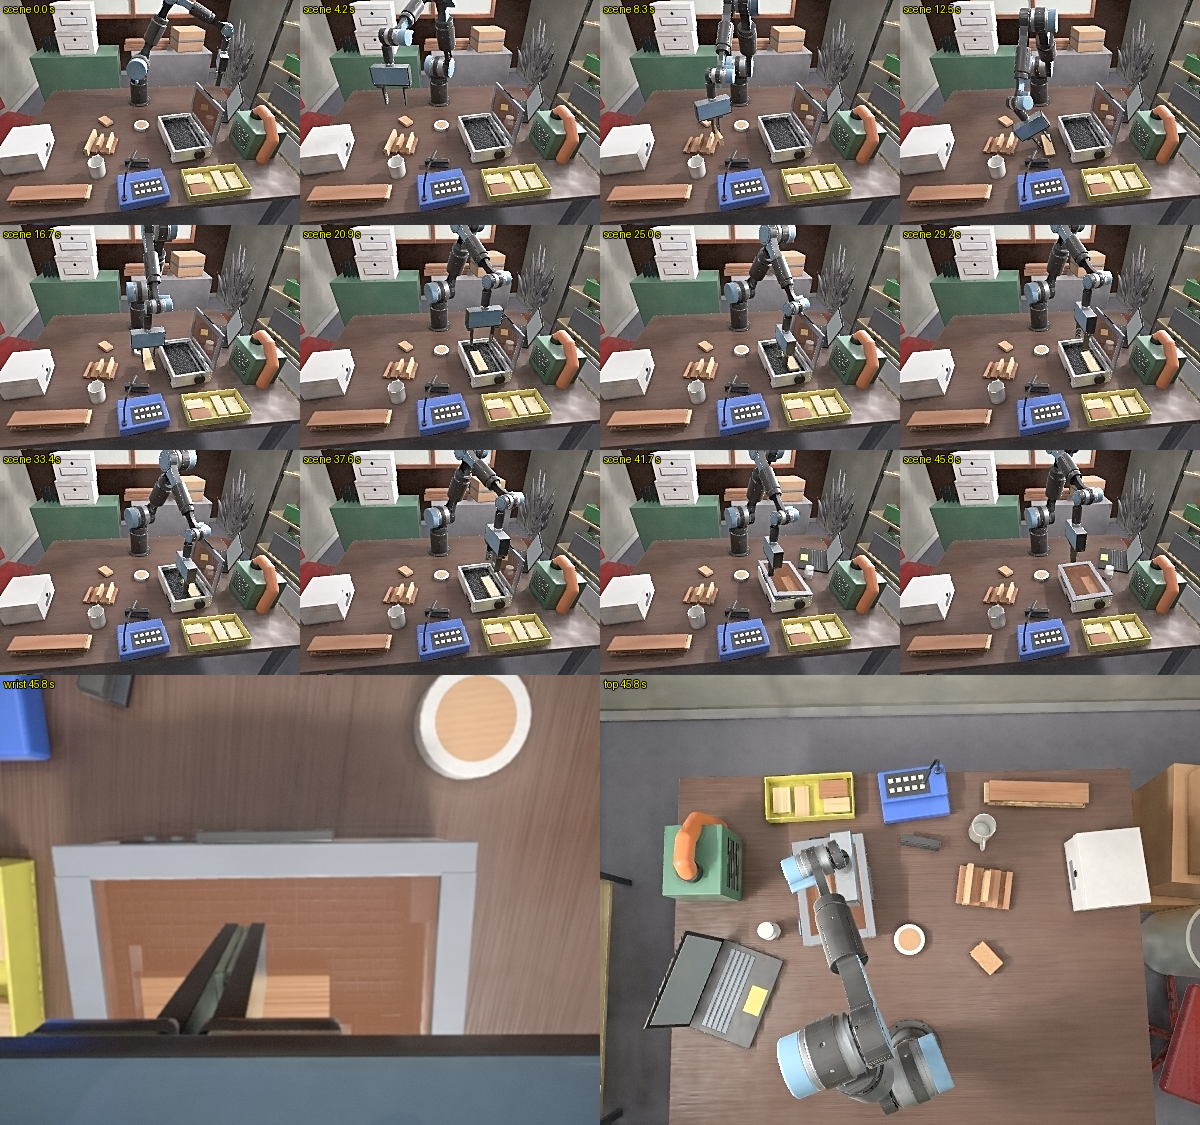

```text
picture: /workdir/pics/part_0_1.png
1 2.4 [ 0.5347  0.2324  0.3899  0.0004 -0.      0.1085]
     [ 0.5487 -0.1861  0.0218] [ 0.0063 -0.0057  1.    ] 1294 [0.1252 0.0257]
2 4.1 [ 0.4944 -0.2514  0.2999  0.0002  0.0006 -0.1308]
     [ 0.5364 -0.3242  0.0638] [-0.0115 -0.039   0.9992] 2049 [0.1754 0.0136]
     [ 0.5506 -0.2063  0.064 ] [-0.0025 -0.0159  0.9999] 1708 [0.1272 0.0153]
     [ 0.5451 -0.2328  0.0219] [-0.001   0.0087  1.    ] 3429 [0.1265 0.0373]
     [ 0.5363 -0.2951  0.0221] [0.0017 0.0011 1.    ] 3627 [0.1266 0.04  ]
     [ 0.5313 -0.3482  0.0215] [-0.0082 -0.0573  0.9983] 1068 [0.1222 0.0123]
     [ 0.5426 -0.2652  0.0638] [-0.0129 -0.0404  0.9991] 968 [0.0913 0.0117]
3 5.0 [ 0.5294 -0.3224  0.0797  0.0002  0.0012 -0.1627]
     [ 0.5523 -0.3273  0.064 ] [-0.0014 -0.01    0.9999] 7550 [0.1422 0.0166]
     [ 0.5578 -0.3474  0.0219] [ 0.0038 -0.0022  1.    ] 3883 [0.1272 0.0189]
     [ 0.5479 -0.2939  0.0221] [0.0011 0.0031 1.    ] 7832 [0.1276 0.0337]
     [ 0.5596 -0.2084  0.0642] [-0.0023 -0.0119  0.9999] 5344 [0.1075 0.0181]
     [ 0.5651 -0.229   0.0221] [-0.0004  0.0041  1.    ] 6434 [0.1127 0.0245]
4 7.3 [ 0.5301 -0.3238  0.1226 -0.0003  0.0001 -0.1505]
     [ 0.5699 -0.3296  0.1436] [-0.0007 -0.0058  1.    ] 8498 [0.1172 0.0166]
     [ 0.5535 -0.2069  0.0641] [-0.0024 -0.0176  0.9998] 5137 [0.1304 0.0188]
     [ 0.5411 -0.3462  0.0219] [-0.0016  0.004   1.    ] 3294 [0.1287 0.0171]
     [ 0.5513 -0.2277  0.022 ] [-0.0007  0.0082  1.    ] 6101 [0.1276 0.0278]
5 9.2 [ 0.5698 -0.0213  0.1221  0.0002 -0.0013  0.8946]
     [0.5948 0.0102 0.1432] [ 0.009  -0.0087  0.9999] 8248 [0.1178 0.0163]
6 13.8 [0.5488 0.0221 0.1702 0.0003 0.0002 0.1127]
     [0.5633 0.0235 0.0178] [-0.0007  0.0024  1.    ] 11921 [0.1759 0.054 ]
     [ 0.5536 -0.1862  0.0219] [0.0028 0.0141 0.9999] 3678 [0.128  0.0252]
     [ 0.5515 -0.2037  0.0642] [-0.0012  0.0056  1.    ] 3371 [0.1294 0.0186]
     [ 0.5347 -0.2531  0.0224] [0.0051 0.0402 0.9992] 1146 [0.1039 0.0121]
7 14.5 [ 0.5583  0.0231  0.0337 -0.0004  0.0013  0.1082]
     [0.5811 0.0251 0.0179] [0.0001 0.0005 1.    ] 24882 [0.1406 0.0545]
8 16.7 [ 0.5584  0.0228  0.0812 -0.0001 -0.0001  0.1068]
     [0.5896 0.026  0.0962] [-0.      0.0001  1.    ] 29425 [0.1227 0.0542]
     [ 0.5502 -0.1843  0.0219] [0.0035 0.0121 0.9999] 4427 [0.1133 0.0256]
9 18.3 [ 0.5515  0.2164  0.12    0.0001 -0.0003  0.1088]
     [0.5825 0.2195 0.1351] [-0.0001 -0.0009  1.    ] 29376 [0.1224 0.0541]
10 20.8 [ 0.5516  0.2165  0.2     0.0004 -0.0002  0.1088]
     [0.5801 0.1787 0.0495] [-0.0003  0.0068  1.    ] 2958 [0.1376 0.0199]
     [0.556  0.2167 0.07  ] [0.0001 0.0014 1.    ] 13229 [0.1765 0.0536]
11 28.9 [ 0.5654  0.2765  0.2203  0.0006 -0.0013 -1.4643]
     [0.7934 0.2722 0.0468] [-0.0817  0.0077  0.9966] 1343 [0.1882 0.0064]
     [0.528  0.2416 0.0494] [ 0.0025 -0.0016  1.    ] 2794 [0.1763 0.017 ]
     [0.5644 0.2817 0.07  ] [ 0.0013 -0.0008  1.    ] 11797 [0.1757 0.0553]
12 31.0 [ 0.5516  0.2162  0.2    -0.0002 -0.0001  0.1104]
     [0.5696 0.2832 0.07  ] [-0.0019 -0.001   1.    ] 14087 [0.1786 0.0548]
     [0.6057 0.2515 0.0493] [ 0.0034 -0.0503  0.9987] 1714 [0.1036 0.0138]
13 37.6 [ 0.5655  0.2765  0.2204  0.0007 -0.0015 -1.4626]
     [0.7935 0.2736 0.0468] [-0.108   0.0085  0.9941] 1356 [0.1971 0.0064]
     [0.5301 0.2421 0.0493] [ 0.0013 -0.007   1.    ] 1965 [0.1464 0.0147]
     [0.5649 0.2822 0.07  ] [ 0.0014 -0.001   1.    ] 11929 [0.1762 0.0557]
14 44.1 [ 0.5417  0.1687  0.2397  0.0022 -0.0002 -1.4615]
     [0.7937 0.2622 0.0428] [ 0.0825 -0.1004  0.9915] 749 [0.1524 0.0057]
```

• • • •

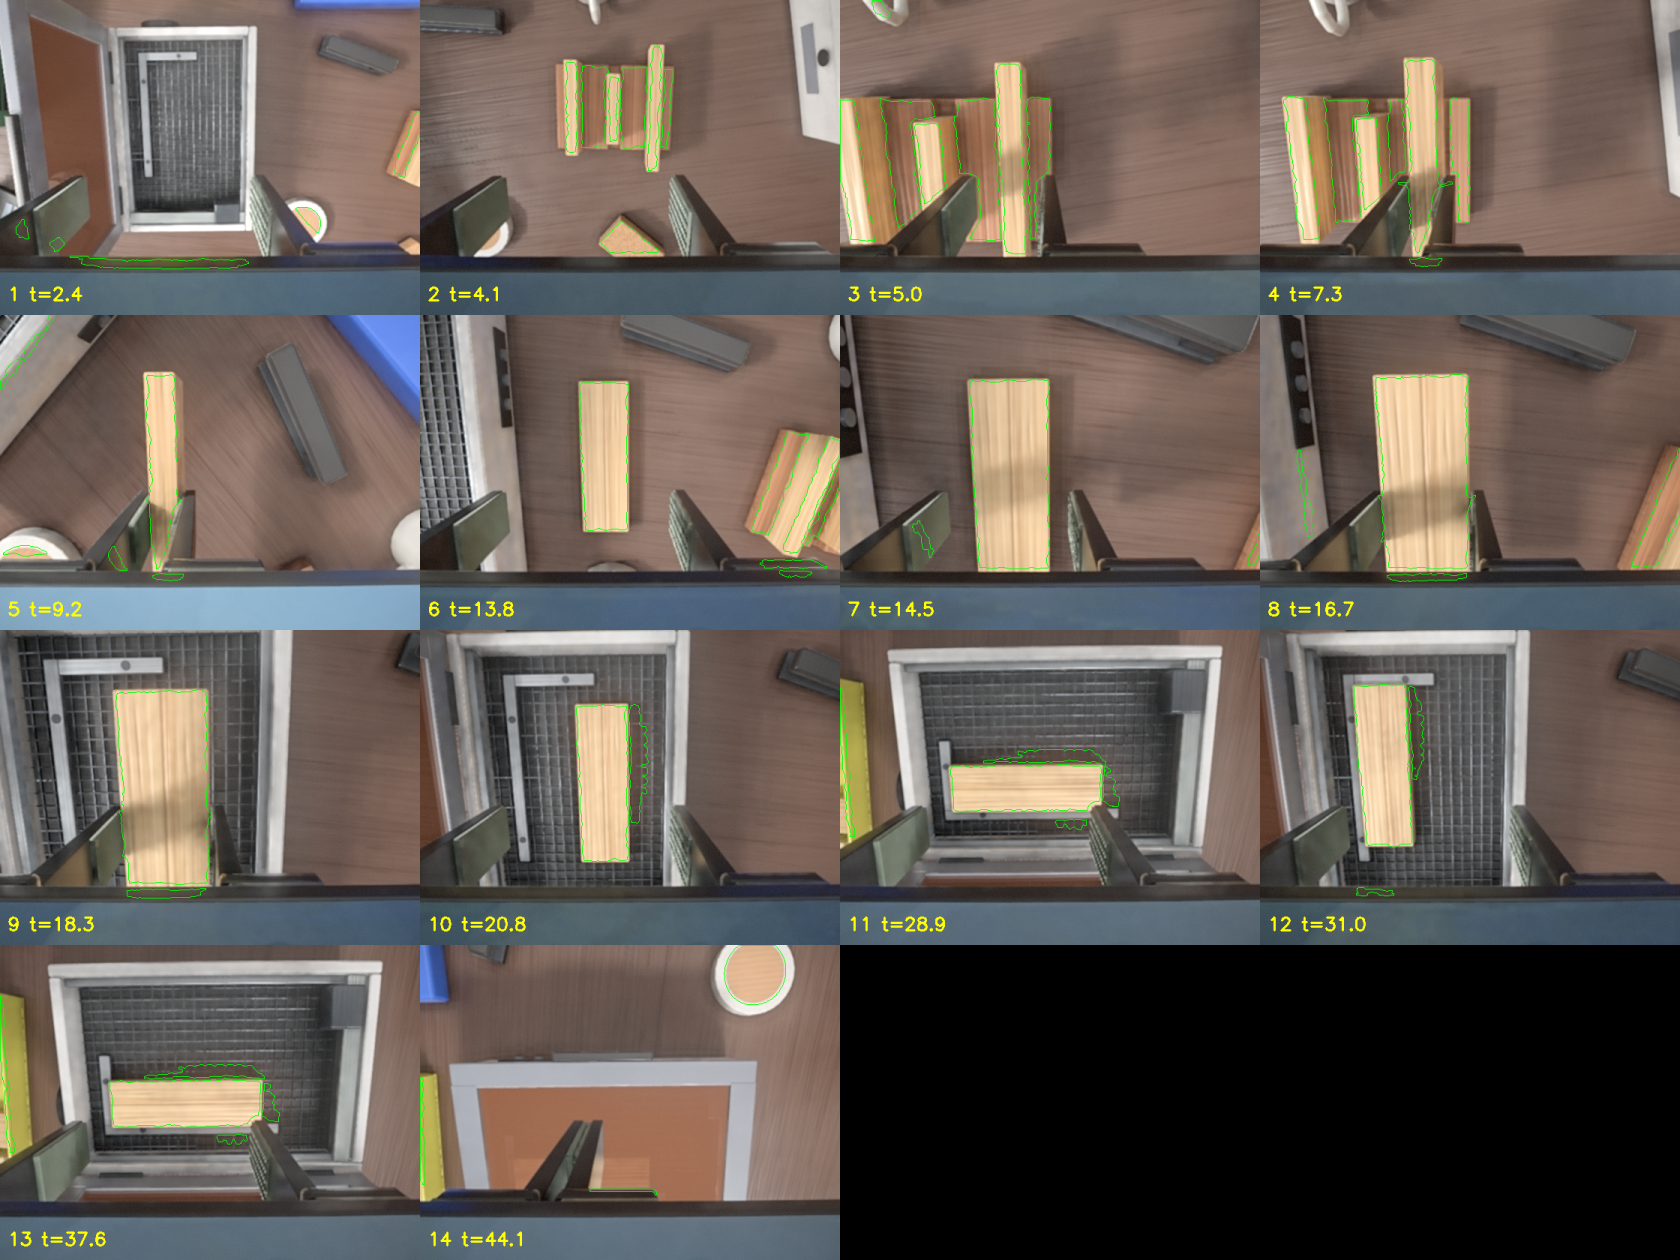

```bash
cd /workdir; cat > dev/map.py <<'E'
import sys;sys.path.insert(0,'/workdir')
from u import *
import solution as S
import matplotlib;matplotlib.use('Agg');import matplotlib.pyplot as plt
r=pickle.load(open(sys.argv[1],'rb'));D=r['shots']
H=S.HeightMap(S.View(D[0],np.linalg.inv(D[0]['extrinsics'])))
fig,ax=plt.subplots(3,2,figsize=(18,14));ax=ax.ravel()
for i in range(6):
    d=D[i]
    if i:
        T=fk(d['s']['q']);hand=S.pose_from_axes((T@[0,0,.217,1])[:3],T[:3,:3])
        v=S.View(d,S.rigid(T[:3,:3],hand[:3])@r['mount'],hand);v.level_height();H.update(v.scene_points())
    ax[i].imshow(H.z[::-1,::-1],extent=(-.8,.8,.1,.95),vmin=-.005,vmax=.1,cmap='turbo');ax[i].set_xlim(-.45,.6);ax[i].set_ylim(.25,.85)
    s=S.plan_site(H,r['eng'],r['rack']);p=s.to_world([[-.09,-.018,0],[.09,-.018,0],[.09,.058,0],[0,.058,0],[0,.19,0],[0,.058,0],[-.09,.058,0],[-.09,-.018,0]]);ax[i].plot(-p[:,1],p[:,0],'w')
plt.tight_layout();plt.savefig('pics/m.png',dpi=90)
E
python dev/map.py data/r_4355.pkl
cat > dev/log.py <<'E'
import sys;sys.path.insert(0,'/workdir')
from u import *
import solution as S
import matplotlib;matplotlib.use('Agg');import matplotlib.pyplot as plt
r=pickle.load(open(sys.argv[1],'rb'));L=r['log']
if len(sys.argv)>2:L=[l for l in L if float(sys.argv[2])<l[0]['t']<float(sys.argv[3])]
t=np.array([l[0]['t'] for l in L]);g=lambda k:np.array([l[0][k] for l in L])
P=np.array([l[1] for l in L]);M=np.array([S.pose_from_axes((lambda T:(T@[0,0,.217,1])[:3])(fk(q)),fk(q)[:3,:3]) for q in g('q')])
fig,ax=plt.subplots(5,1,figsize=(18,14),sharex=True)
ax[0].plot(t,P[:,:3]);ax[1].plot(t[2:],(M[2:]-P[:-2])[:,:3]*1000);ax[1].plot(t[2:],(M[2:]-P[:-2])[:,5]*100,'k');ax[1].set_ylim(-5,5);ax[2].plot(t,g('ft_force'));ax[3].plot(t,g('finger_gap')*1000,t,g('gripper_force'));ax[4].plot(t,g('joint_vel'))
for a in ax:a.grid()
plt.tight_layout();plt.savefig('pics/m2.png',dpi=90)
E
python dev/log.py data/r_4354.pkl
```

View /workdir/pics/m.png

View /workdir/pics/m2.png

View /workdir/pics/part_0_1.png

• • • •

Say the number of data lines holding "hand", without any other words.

2